Preclinical cell-line and animal studies, largely published by researchers in China, suggests that shiitake extracts or polysaccharides like lentinan (1,3 beta-D-glucan) might have cellular-immunity-enhancing, antioxidative, pro-apoptotic, antiproliferative, and P450-enzyme and tumor-cell inhibiting effects.14
Authors of one recent study conducted in China found that a water-extracted shiitake polysaccharide known as SLNT “significantly inhibited proliferation of HT-29 colon cancer cells and suppressed tumor growth in nude mice.”15 A separate study in China suggested that lentinan might synergize with oxaliplatin to inhibit NF-kB, Stat3, and survivin signaling in HepG2 cell lines and H22 tumor-bearing mice.1
“SLNT induced apoptosis by activating Caspace-3 via both intrinsic and extrinsic pathways, which presented as the activation of Caspases-9 and -8, upregulation of cytochrome c and the Bax/Bcl-2 ratio, downregulation of NF-kB, and overproduction of ROS and TNF [tumor necrosis factor]-α in vitro and in vivo,” they reported.15 “These findings suggest that SLNT exerts direct antitumor effects by inducing cell apoptosis via ROS-mediated intrinsic and TNF-α-mediated extrinsic pathways.”
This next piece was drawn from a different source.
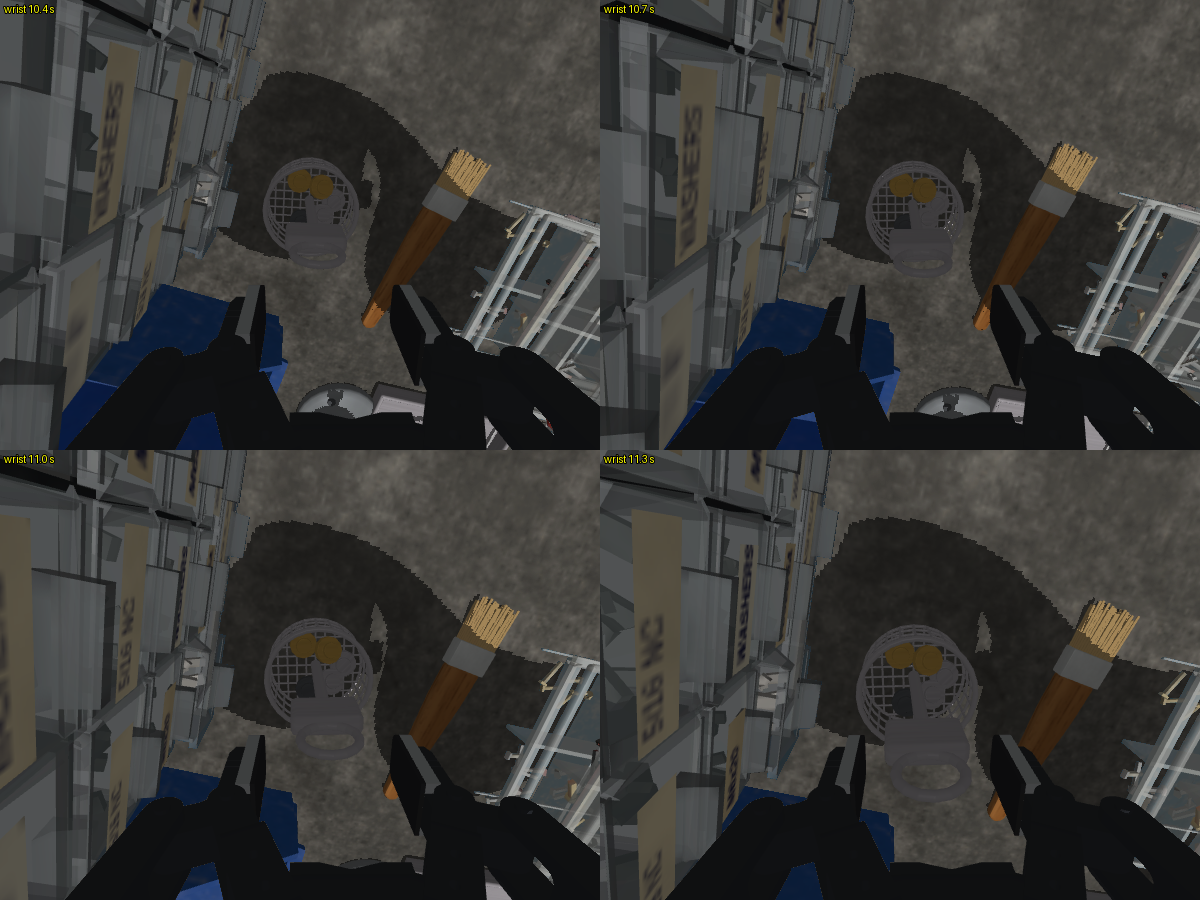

Early clinical research with small patient cohorts, primarily conducted in Japan, suggests that lentinan is safe and is possibly associated with quality of life and survival time for patients with gastric, liver, and pancreatic cancer, but for the most part, these studies have not been confirmed in larger, randomized, controlled clinical trials.16-18
A 2011-published nonrandomized study of 78 patients with unresectable metastatic or recurrent gastric cancer found that patients receiving lentinan plus paclitaxel or cisplatin chemotherapy experienced longer median overall survival (OS) than those receiving chemotherapy alone (median OS: 689 days vs 565 days; P = .0406).19
The same research team reported in 2016 that 3 patients with unresectable gastric cancer and liver metastases who received lentinan once or twice monthly plus chemotherapy with cisplatin and either paclitaxel or trastuzumab experienced objective tumor responses (1 complete response and 2 partial responses) — but because this was a very small, uncontrolled cohort study, it is not possible to determine the causal role of lentinan in these outcomes.20
A 2002 meta-analysis of data pooled from 5 clinical trials representing 650 patients suggested a modest increase in OS among patients with advanced gastric cancer who were treated with lentinan with chemotherapy over patients receiving chemotherapy alone (hazard ratio [HR] for OS, 0.8; 95% CI, 0.68-0.95).16
A 2002 cohort study conducted at the University of California, Davis School of Medicine found that shiitake extract did not affect prostate-specific antigen (PSA) levels in 62 men with prostate cancer.21
One randomized phase 3 clinical trial conducted in Japan and published in 2016 found that among patients with gastric cancer, those receiving purified lentinan plus chemotherapy had statistically similar but numerically shorter OS times than patients administered chemotherapy alone (median OS: 9.9 vs 13.8 months; P = .21).22
Patients in the lentinan study group also experienced significantly shorter time to treatment failure (2.6 vs 4.3 months; P < .001).22
Despite promising preclinical research, shiitake and shiitake-derived compounds are not linked to improved survival among patients with cancer in large, well-designed clinical trials.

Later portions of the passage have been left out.